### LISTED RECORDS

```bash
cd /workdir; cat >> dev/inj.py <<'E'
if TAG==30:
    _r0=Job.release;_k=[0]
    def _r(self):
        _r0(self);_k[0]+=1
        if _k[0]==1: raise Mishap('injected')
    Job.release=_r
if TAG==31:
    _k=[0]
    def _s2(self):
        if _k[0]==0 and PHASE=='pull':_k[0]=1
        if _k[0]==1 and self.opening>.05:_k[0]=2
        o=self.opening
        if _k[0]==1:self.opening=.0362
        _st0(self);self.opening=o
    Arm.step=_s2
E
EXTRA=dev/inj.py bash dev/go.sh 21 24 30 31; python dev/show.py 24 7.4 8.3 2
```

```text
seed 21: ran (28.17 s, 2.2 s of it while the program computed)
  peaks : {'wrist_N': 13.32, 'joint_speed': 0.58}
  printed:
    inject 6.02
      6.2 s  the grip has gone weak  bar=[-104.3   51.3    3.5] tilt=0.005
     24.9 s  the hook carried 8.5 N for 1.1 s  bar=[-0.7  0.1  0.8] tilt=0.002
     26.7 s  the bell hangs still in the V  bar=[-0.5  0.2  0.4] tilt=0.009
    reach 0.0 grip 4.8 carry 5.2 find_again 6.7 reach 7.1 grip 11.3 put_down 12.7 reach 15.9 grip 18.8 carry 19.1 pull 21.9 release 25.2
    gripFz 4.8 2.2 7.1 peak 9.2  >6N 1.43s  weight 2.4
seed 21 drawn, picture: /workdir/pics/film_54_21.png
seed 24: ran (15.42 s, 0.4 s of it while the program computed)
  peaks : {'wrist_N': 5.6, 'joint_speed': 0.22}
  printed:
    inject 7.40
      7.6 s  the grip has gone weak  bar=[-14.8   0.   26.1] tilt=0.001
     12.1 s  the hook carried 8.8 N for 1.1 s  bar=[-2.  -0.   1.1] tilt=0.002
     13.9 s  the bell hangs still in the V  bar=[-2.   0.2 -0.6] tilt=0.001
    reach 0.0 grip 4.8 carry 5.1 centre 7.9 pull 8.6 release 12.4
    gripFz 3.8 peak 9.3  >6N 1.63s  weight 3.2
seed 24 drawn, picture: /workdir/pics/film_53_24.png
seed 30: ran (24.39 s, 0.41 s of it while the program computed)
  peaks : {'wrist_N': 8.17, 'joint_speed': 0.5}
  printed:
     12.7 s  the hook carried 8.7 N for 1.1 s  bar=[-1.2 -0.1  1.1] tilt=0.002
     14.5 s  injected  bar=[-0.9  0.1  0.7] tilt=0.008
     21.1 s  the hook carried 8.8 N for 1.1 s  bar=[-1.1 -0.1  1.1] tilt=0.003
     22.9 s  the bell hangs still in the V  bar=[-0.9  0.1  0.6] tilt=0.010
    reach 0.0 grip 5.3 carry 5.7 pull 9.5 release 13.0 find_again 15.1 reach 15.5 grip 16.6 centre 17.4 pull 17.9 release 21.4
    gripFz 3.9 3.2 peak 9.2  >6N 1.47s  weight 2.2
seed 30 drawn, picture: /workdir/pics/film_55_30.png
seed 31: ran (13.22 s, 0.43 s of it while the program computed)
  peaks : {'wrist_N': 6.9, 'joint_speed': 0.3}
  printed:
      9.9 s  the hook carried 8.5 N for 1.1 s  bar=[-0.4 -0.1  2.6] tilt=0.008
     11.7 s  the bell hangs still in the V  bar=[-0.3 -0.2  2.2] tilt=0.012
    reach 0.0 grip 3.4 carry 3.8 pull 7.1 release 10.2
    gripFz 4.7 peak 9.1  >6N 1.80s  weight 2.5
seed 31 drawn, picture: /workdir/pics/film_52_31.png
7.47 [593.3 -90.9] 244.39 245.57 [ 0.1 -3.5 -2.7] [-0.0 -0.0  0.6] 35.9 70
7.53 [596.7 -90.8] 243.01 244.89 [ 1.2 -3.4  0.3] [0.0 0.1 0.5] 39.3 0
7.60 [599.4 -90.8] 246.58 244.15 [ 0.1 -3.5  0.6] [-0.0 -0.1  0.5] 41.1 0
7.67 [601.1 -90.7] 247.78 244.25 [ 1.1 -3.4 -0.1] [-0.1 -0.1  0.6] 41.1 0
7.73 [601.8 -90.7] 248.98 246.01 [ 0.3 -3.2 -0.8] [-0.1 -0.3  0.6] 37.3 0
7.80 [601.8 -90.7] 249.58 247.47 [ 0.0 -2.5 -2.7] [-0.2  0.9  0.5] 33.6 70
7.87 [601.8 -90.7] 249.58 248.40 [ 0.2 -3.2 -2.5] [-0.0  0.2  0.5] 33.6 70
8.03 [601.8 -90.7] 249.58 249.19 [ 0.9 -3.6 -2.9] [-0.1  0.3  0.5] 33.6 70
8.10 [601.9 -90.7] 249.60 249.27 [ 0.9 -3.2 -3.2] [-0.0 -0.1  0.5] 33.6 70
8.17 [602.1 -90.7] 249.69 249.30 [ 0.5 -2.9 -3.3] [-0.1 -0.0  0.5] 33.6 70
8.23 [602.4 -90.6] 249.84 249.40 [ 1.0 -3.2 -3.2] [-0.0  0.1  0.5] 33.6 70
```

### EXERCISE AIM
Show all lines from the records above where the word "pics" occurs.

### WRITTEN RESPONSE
seed 21 drawn, picture: /workdir/pics/film_54_21.png
seed 24 drawn, picture: /workdir/pics/film_53_24.png
seed 30 drawn, picture: /workdir/pics/film_55_30.png
seed 31 drawn, picture: /workdir/pics/film_52_31.png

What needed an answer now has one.